A collection of server administration tools that we use. Everything is written in Ruby and designed to work with Debian. These scripts may work with other operating systems or distributions as well, but it's not tested. Read documentation with table of contents.
Install with:
git clone https://github.com/phusion/phusion-server-tools.git /tools
It's not necessary to install to /tools, you can install to anywhere, but this document assumes that you have installed to /tools.
Each tool has its own prerequities, but here are some common prerequities:
- Ruby (obviously)
pv
-apt-get install pv
. Not required but very useful; allows display of progress bars.
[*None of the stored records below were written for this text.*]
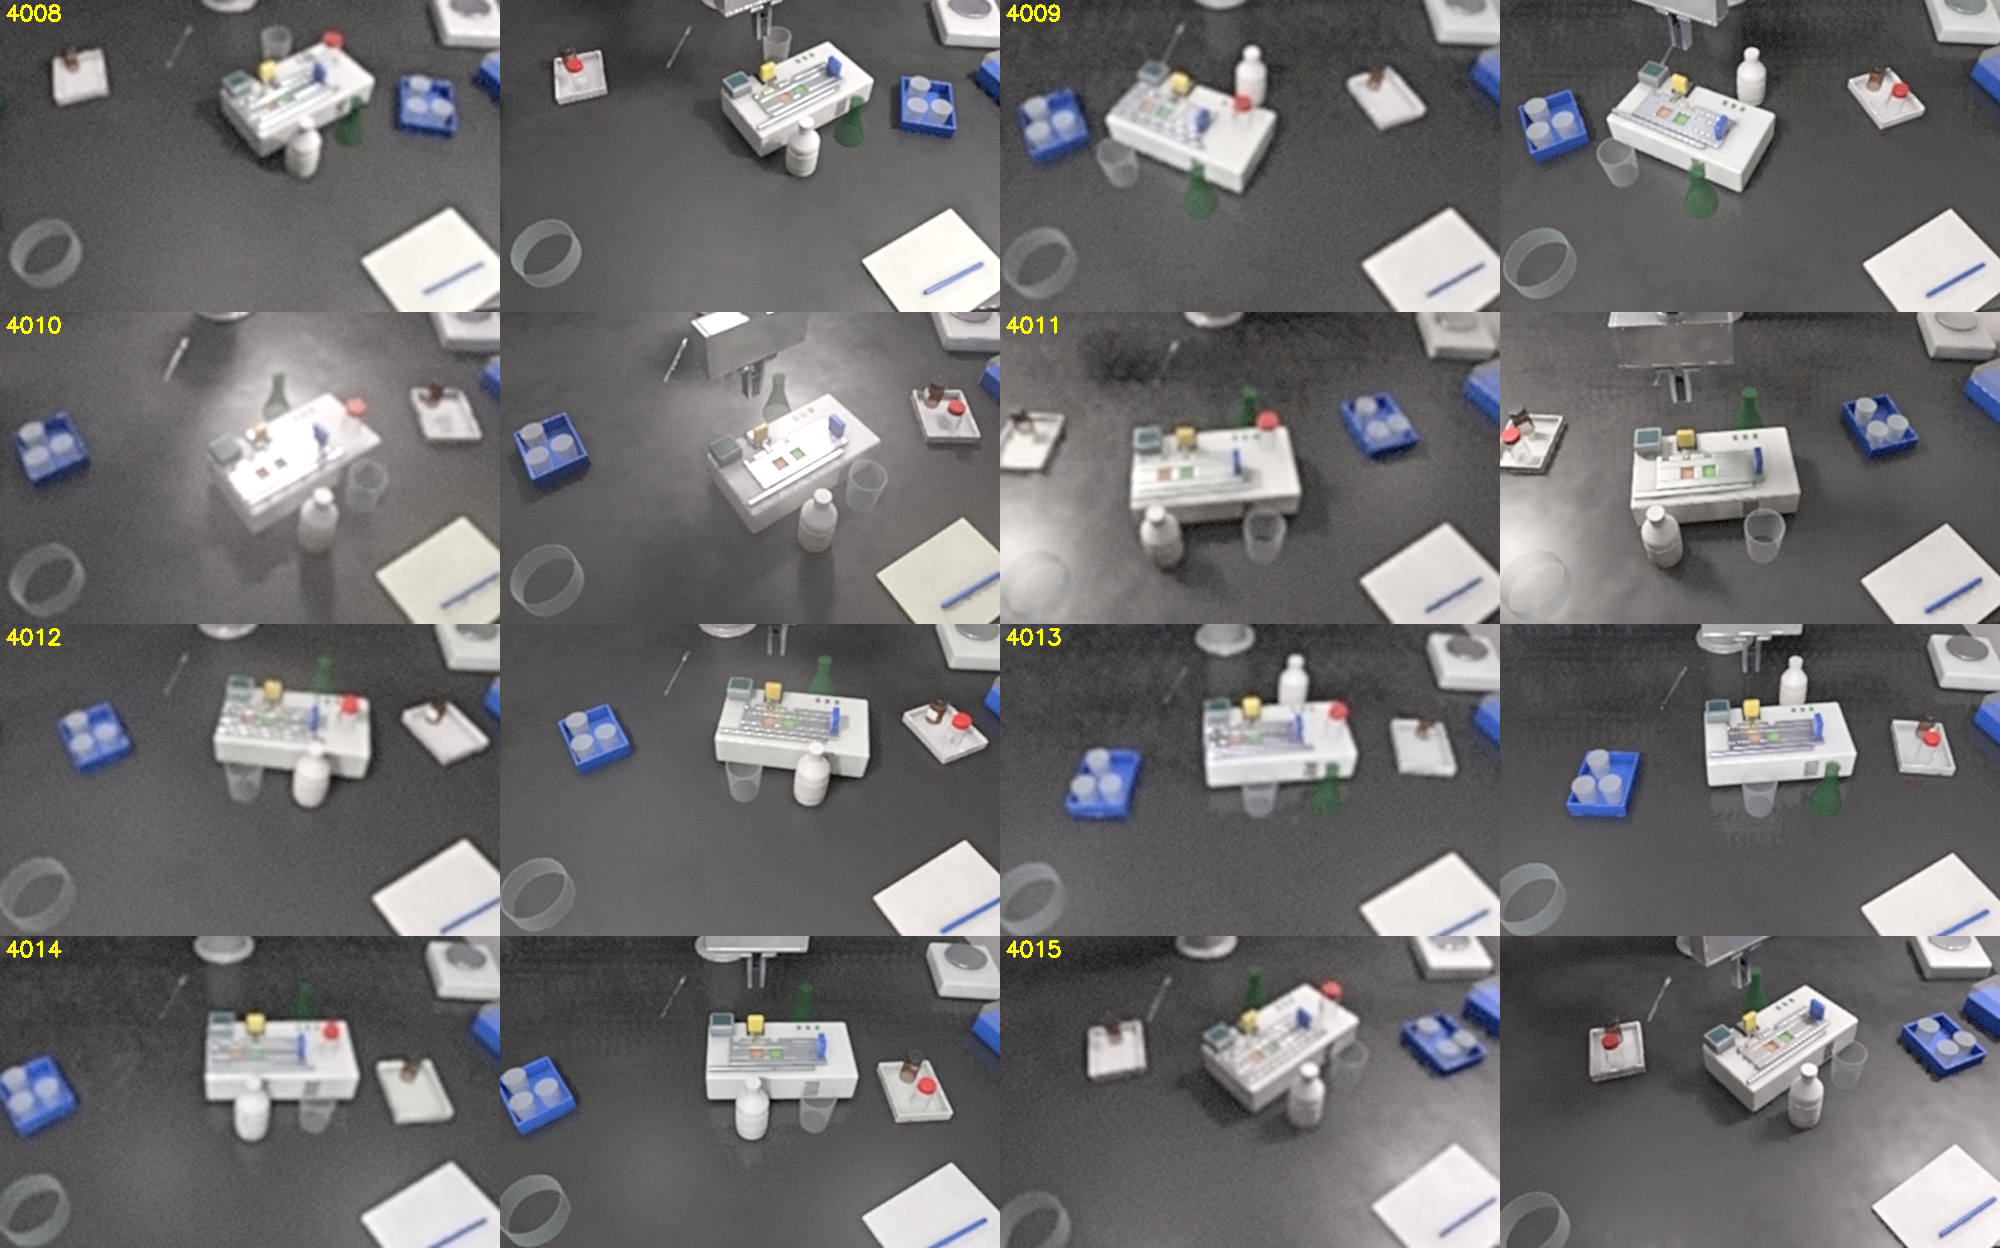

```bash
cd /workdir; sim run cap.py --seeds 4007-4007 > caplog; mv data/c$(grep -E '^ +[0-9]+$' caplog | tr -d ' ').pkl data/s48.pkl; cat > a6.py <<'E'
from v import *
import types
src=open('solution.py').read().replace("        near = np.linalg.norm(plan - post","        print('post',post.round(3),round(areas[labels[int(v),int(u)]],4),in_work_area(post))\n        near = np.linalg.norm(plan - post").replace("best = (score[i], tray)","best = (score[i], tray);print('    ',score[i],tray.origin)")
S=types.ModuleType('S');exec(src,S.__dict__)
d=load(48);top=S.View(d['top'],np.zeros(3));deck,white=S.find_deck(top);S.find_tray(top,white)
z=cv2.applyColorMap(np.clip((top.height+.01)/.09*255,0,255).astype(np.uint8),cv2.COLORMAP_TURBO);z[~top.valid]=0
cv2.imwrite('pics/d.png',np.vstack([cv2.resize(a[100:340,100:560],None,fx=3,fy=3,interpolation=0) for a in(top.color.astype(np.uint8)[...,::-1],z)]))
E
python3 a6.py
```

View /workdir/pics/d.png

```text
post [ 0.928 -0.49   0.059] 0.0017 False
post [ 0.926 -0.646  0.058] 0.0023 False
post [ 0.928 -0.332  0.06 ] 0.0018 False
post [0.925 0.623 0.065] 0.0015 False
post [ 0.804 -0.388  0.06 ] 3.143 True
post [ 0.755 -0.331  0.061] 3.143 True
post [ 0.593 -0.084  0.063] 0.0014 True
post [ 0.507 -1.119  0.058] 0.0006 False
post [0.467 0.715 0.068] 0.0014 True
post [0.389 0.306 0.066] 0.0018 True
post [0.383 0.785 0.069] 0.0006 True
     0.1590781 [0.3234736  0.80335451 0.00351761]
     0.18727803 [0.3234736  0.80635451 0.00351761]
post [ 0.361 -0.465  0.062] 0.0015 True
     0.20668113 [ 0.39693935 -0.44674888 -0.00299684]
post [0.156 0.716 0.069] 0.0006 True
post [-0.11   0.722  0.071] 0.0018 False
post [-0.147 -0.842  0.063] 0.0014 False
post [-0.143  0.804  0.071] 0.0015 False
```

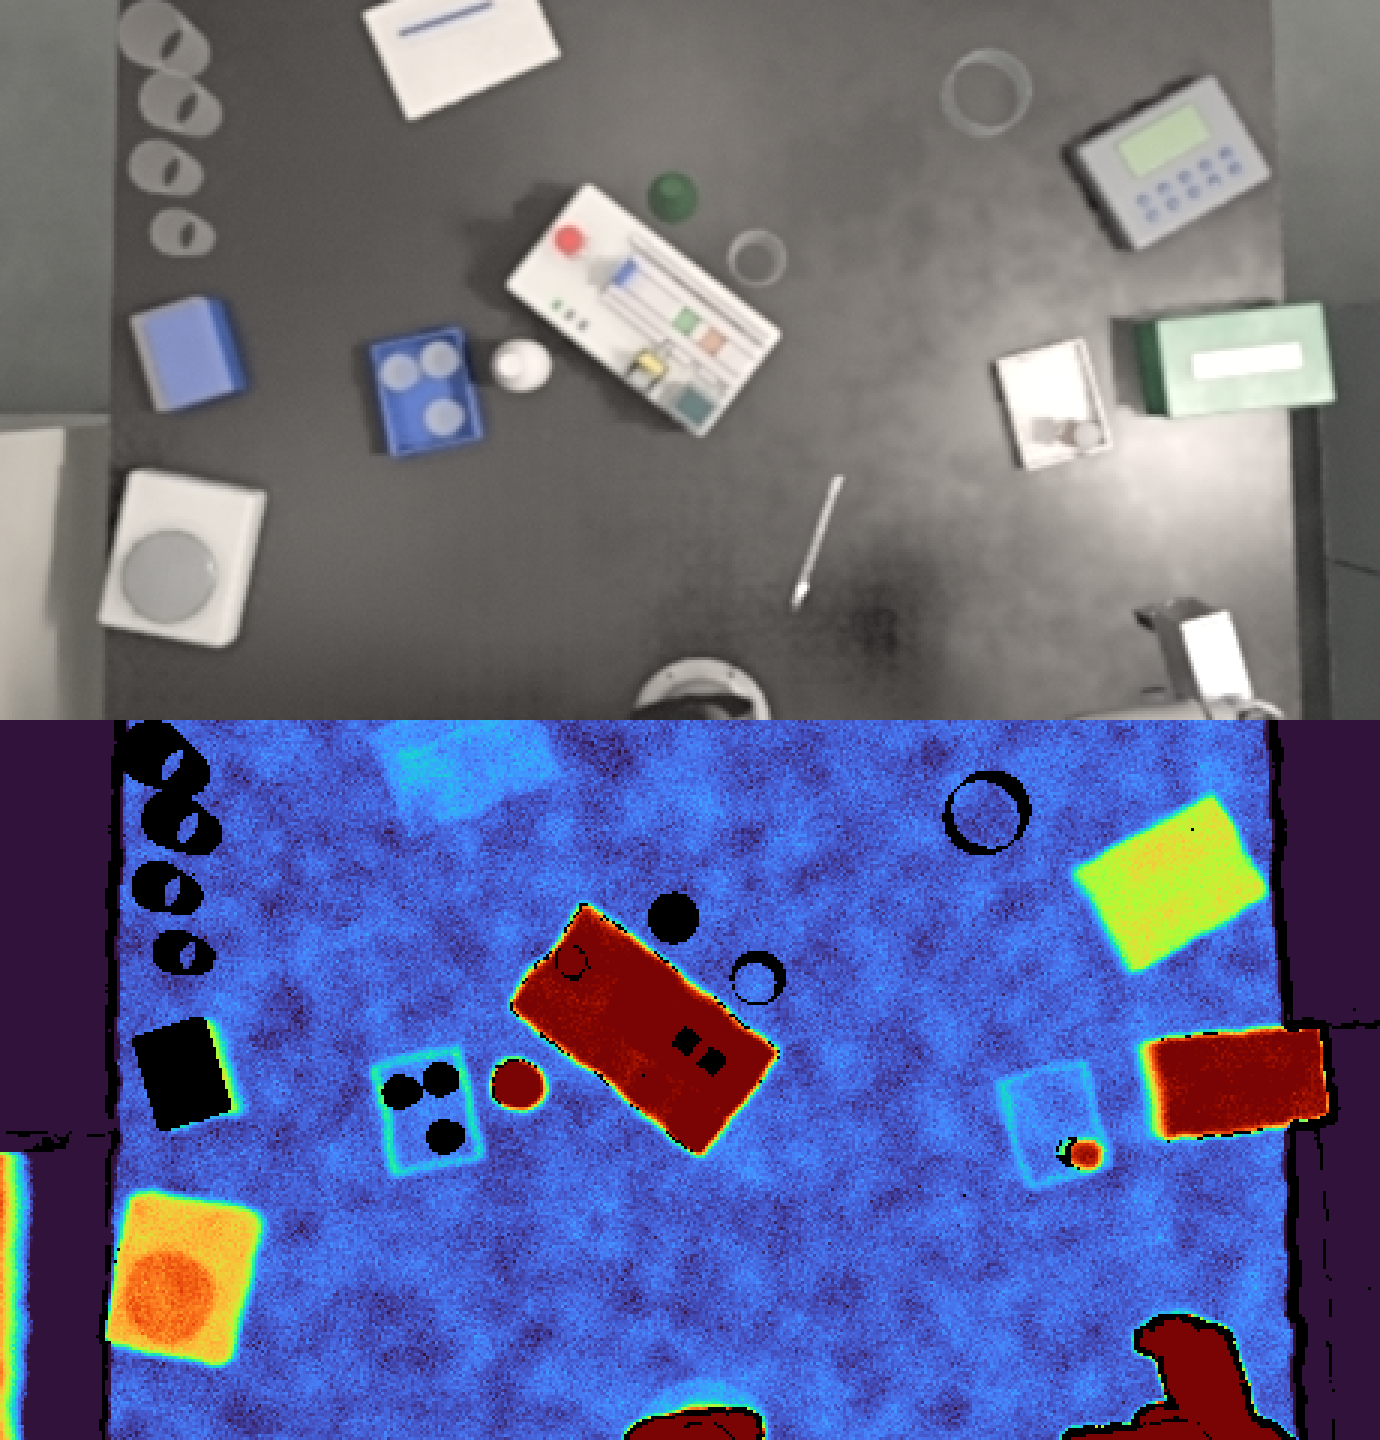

Some tools require additional configuration through config.yml
, which must be located in the same directory as the tool or in /etc/phusion-server-tools.yml
. Please see config.yml.example
for an example.
We do not release source tarballs for Juvia. Users are expected to get the source code from Github.
From time to time, we create Git tags for milestones. These milestones are signed with the Phusion Software Signing key. After importing this key you can verify Git tags as follows:
git tag --verify milestone-2013-03-11
Tip: looking to backup files other than MySQL dumps? Use the rotate-files
tool.
A script which backs up all MySQL databases to /var/backups/mysql
. By default at most 10 backups are kept, but this can be configured. All backups are compressed with gzip and can optionally be encrypted. The backup directory is denied all world access.
It uses mysql
to obtain a list of databases and mysqldump
to dump the database contents. If you want to run this script unattended you should therefore set the right login information in ~/.my.cnf
, sections [mysql]
and [mysqldump]
.
Encryption can be configured through the 'encrypt' option in config.yml.
Make it run daily at 12:00 AM and 0:00 AM in cron:
0 0,12 * * * /tools/silence-unless-failed /tools/backup-mysql
A script which backs up all PostgreSQL databases to /var/backups/postgresql
. By default at most 10 backups are kept, but this can be configured. All backups are compressed with gzip and can optionally be encrypted. The backup directory is denied all world access.
It uses psql
to obtain a list of databases and pg_dump
to dump the database contents. If you want to run this script unattended you should therefore set the right login information relevant environment variables such as PGUSER.
Encryption can be configured through the 'encrypt' option in config.yml.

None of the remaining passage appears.